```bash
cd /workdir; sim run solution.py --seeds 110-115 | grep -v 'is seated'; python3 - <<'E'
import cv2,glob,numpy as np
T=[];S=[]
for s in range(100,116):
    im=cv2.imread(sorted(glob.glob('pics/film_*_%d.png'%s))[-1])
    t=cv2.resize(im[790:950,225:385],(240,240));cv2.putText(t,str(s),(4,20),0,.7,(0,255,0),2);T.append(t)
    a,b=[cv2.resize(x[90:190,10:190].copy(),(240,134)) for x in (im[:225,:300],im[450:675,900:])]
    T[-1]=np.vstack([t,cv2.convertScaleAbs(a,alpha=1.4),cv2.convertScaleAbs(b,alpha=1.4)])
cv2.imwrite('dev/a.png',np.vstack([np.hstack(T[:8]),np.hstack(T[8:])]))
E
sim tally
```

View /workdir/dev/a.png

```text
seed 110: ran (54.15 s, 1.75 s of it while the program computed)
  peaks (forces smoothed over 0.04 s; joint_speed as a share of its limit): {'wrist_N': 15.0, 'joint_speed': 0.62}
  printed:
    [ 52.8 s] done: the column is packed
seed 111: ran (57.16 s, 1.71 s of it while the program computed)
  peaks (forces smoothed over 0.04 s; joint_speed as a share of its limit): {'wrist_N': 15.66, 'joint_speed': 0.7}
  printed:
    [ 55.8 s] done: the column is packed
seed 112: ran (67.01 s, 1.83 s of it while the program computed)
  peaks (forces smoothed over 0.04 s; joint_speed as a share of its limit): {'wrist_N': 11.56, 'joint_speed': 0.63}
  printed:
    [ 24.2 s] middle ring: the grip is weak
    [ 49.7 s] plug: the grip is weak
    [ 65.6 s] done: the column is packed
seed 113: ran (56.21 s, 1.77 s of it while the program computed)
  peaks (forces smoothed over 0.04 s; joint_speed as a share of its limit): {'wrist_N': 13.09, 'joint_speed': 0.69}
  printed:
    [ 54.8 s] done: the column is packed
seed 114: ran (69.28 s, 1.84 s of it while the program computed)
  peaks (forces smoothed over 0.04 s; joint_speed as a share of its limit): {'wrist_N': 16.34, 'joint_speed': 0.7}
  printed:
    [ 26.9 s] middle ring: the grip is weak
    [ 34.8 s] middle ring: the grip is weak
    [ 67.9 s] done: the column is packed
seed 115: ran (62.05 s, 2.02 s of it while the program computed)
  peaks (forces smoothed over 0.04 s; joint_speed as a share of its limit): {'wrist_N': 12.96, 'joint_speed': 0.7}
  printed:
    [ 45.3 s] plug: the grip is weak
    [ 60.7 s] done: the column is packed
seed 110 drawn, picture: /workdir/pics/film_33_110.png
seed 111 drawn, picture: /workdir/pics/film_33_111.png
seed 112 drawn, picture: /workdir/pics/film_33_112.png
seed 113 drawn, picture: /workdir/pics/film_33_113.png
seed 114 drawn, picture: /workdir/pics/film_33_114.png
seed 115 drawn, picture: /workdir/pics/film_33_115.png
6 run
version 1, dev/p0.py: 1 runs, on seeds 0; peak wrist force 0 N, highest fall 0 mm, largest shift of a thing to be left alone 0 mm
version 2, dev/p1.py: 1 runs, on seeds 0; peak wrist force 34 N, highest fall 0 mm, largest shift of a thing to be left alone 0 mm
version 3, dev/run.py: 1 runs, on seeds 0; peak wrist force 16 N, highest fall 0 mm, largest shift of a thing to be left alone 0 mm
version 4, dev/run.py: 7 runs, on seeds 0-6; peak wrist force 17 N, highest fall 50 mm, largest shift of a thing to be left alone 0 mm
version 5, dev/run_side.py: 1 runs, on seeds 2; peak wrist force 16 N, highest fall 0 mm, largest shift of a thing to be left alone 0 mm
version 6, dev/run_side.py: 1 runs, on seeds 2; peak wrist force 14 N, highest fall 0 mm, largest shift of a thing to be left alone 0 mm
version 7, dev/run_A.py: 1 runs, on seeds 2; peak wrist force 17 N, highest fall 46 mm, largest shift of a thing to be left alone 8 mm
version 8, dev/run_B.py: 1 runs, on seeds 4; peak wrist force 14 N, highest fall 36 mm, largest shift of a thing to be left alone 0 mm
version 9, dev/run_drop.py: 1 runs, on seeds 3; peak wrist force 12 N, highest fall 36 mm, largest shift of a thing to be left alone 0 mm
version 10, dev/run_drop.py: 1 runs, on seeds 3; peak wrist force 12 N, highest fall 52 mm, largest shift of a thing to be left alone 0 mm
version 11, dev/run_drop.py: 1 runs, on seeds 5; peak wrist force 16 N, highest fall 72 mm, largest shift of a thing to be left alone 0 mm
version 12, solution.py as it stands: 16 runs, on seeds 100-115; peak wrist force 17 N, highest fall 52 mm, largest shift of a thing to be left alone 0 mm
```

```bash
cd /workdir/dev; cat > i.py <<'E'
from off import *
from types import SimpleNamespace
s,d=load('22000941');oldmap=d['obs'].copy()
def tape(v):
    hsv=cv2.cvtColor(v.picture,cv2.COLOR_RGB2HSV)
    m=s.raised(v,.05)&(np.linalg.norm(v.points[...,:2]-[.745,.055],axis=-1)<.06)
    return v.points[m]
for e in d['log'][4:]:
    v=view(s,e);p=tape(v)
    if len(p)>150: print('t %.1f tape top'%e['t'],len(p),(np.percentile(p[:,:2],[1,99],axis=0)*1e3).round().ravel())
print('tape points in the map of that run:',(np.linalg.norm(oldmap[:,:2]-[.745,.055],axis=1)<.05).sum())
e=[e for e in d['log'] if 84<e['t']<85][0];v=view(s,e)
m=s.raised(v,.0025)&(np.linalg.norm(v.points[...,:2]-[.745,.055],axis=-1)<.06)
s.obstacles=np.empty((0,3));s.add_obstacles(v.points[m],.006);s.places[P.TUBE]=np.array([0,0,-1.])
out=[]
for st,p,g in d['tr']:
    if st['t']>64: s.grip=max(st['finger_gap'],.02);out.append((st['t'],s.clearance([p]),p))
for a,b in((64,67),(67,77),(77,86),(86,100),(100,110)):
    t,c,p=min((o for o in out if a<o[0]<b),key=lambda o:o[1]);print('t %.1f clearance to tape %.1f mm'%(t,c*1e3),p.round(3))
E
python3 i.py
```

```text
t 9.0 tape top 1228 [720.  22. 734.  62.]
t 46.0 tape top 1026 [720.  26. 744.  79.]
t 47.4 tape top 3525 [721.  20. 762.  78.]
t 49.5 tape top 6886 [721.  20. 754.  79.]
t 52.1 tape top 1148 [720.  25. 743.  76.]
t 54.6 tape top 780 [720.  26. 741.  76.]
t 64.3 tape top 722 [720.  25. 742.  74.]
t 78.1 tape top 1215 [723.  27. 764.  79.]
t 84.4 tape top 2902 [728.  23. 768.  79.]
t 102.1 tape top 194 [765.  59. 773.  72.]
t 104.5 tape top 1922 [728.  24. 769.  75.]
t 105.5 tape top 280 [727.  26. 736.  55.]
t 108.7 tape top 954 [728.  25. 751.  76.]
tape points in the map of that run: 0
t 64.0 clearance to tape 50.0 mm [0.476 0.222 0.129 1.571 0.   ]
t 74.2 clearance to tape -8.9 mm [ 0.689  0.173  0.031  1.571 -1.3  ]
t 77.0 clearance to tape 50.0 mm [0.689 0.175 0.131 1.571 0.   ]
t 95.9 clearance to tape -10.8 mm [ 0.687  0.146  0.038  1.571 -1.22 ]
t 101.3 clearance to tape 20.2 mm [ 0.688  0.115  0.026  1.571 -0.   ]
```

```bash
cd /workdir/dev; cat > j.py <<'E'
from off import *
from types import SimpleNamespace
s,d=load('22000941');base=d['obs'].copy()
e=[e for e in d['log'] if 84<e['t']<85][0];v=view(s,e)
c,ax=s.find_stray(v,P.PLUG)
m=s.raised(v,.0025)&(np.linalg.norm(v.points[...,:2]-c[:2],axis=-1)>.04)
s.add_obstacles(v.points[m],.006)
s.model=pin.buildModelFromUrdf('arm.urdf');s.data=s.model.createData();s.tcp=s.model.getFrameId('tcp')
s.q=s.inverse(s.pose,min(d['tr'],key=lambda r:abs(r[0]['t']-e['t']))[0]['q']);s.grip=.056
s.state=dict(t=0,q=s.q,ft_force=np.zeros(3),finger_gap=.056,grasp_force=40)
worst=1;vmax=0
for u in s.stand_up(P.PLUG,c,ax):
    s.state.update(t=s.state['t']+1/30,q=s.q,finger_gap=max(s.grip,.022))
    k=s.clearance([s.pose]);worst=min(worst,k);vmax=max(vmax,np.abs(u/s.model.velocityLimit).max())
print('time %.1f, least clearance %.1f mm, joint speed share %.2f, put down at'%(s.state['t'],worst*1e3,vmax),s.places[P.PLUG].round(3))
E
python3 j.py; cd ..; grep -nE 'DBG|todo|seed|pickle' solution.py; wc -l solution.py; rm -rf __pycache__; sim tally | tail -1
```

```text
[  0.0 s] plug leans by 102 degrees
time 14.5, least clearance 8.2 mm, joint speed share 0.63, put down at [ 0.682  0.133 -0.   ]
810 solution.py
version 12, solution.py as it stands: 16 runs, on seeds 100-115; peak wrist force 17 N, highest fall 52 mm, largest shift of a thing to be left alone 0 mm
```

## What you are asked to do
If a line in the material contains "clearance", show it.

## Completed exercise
    if st['t']>64: s.grip=max(st['finger_gap'],.02);out.append((st['t'],s.clearance([p]),p))
    t,c,p=min((o for o in out if a<o[0]<b),key=lambda o:o[1]);print('t %.1f clearance to tape %.1f mm'%(t,c*1e3),p.round(3))
t 64.0 clearance to tape 50.0 mm [0.476 0.222 0.129 1.571 0.   ]
t 74.2 clearance to tape -8.9 mm [ 0.689  0.173  0.031  1.571 -1.3  ]
t 77.0 clearance to tape 50.0 mm [0.689 0.175 0.131 1.571 0.   ]
t 95.9 clearance to tape -10.8 mm [ 0.687  0.146  0.038  1.571 -1.22 ]
t 101.3 clearance to tape 20.2 mm [ 0.688  0.115  0.026  1.571 -0.   ]
    k=s.clearance([s.pose]);worst=min(worst,k);vmax=max(vmax,np.abs(u/s.model.velocityLimit).max())
print('time %.1f, least clearance %.1f mm, joint speed share %.2f, put down at'%(s.state['t'],worst*1e3,vmax),s.places[P.PLUG].round(3))
time 14.5, least clearance 8.2 mm, joint speed share 0.63, put down at [ 0.682  0.133 -0.   ]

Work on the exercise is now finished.